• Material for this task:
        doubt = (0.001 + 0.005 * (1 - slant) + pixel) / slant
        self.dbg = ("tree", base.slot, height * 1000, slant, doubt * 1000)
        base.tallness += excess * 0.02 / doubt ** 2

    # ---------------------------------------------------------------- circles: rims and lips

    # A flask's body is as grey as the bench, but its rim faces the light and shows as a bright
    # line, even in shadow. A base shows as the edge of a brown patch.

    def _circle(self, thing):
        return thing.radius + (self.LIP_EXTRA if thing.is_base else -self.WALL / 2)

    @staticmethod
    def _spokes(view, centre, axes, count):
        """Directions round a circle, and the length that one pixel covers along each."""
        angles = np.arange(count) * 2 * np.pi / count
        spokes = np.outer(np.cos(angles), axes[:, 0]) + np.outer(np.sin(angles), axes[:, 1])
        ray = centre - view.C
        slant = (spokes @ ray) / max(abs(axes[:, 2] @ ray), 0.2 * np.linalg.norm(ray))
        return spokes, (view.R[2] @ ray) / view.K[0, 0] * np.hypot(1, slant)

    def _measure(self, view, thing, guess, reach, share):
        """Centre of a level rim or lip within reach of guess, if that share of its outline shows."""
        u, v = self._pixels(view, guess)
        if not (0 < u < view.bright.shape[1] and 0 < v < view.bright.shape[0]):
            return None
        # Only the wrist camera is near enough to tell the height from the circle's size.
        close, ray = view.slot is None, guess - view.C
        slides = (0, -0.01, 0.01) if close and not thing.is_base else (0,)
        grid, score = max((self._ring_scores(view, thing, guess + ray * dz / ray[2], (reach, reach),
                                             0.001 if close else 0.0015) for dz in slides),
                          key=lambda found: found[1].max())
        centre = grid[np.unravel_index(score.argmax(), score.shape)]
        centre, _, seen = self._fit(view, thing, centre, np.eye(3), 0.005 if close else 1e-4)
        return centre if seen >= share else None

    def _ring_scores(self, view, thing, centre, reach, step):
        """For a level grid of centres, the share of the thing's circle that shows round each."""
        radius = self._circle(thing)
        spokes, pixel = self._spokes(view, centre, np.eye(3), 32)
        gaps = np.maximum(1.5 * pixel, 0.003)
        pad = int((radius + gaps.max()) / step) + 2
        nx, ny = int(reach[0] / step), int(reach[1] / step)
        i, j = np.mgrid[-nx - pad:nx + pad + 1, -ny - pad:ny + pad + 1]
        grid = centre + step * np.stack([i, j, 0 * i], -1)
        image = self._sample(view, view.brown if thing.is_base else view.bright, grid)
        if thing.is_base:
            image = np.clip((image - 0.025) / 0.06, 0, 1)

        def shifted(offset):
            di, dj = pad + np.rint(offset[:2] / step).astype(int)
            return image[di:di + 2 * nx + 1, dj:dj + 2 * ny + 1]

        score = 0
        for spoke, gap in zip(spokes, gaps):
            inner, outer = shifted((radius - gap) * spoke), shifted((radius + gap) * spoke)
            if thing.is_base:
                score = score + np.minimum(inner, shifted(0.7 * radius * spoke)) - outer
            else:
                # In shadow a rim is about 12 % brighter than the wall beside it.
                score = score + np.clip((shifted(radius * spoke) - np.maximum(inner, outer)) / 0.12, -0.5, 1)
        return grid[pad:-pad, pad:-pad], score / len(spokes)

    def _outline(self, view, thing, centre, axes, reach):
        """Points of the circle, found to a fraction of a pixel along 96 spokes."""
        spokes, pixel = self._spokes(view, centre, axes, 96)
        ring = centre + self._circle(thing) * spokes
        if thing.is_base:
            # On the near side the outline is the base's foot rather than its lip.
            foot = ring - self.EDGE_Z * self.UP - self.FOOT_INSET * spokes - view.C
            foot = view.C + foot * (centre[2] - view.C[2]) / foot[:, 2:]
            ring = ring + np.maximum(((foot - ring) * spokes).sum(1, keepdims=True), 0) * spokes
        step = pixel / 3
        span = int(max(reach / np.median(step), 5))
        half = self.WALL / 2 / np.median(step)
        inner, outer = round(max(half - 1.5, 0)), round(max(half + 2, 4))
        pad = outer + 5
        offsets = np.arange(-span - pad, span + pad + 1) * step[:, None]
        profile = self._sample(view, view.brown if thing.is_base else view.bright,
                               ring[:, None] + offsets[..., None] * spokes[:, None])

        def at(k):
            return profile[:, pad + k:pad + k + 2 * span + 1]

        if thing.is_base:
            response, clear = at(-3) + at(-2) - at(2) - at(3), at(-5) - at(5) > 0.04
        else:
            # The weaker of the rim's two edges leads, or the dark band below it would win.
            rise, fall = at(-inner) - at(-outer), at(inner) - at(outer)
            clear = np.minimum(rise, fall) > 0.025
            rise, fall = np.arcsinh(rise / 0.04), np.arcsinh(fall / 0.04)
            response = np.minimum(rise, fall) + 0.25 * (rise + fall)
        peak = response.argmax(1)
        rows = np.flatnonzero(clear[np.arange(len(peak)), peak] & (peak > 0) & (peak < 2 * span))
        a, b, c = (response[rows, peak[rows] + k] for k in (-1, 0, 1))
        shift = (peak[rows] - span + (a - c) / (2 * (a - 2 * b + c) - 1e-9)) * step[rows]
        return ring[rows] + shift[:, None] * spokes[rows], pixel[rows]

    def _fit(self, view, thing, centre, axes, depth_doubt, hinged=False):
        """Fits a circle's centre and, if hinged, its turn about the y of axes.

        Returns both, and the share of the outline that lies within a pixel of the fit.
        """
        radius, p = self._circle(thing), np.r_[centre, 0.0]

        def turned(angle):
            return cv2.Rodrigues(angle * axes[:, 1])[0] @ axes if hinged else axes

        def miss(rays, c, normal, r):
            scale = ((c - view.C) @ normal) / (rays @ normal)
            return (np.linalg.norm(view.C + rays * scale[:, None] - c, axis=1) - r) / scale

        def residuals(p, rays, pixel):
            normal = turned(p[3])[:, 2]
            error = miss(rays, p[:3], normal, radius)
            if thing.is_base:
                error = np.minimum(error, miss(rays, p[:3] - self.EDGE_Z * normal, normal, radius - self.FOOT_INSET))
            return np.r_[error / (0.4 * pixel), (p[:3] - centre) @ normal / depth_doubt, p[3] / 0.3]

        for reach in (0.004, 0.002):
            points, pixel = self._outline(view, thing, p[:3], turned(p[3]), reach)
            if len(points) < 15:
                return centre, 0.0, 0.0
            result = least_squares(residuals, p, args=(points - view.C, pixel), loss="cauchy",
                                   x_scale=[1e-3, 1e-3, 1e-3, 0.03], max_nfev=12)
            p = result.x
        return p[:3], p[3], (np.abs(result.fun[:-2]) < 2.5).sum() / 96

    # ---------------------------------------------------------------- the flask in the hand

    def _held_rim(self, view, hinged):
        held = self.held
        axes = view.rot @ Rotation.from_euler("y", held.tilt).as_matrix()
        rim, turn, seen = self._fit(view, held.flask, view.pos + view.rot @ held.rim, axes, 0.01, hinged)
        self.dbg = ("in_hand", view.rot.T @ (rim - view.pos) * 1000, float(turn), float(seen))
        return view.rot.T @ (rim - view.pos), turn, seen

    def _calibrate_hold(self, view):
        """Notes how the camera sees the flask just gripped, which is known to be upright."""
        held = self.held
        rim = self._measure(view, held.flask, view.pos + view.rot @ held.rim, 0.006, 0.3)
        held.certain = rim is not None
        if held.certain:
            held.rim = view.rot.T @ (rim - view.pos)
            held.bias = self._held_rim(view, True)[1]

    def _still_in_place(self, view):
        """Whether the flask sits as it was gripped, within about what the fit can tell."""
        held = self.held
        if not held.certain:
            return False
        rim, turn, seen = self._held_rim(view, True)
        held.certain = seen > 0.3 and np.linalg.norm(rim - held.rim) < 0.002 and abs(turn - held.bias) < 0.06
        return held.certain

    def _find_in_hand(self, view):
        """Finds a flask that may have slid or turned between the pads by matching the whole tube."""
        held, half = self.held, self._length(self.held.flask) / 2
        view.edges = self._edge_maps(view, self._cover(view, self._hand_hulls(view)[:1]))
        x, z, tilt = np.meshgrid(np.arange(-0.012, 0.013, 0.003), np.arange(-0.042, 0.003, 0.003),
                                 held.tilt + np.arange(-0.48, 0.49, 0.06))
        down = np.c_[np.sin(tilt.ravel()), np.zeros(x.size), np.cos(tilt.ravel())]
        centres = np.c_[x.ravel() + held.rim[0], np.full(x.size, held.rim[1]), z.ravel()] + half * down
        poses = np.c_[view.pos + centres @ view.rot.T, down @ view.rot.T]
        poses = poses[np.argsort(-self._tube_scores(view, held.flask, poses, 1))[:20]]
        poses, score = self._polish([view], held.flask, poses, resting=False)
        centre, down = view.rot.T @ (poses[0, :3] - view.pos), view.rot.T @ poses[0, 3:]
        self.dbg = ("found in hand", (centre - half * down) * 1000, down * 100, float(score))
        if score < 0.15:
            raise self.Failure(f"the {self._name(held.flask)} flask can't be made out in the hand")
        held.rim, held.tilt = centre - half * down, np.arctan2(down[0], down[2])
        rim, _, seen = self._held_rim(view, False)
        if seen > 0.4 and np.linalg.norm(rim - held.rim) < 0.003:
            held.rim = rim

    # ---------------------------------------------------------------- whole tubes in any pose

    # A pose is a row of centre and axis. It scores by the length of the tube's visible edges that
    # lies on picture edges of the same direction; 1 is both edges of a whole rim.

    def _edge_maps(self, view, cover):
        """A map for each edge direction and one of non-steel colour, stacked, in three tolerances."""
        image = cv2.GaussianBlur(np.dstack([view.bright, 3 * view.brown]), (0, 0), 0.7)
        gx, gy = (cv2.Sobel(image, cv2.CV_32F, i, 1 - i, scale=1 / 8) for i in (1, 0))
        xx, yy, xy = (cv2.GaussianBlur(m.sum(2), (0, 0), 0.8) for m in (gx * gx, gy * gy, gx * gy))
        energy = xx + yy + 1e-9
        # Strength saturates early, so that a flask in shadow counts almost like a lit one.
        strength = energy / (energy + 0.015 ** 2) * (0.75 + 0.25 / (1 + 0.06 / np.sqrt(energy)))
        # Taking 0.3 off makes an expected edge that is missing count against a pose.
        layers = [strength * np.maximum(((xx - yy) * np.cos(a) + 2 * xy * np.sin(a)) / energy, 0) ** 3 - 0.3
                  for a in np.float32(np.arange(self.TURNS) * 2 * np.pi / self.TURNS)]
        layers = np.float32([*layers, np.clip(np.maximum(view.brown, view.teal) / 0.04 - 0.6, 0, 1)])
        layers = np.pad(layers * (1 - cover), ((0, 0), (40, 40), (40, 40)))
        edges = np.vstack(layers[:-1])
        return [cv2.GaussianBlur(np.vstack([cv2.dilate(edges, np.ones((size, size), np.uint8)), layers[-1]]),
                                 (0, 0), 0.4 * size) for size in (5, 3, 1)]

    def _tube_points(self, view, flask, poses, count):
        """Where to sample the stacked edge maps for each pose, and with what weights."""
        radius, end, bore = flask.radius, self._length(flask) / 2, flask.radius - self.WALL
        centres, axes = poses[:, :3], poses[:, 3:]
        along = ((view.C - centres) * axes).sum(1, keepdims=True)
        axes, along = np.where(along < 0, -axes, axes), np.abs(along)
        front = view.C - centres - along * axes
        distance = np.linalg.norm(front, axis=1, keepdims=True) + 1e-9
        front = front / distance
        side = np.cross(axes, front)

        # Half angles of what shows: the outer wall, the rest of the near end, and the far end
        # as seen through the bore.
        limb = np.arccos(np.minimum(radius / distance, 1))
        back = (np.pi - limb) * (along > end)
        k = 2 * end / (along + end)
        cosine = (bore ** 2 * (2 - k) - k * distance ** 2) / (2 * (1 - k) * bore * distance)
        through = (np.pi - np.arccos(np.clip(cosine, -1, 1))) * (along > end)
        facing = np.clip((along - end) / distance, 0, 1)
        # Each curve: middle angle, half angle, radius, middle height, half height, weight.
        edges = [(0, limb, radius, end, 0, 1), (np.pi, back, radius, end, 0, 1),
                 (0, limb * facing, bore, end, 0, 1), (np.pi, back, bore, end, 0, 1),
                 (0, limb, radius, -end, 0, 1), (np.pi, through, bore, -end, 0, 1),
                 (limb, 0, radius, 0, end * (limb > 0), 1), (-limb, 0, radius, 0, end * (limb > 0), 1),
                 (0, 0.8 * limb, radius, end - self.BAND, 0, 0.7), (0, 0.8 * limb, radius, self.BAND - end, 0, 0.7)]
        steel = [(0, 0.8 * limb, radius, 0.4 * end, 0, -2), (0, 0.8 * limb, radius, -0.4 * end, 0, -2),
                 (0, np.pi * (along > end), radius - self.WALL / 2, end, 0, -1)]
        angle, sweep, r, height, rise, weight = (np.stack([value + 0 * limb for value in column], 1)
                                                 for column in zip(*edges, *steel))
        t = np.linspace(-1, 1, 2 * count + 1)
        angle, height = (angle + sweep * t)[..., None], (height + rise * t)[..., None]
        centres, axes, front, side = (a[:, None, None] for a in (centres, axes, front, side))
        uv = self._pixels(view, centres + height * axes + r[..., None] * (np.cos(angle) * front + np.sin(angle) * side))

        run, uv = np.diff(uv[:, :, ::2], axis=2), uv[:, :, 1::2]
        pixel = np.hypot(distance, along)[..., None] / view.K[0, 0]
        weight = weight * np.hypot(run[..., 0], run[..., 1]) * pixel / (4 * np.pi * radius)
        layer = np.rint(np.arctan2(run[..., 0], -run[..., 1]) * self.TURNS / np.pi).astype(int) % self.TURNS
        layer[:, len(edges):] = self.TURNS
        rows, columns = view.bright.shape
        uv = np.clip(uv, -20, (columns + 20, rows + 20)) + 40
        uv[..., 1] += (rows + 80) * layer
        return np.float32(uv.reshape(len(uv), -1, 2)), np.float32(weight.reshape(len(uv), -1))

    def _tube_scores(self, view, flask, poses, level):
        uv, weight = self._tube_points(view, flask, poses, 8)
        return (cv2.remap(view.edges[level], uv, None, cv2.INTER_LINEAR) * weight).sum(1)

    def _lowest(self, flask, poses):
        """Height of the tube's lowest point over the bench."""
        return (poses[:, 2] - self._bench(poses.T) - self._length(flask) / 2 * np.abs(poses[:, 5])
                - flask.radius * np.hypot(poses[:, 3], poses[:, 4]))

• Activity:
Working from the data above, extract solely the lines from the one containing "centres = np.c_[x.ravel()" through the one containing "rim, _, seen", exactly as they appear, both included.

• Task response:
        centres = np.c_[x.ravel() + held.rim[0], np.full(x.size, held.rim[1]), z.ravel()] + half * down
        poses = np.c_[view.pos + centres @ view.rot.T, down @ view.rot.T]
        poses = poses[np.argsort(-self._tube_scores(view, held.flask, poses, 1))[:20]]
        poses, score = self._polish([view], held.flask, poses, resting=False)
        centre, down = view.rot.T @ (poses[0, :3] - view.pos), view.rot.T @ poses[0, 3:]
        self.dbg = ("found in hand", (centre - half * down) * 1000, down * 100, float(score))
        if score < 0.15:
            raise self.Failure(f"the {self._name(held.flask)} flask can't be made out in the hand")
        held.rim, held.tilt = centre - half * down, np.arctan2(down[0], down[2])
        rim, _, seen = self._held_rim(view, False)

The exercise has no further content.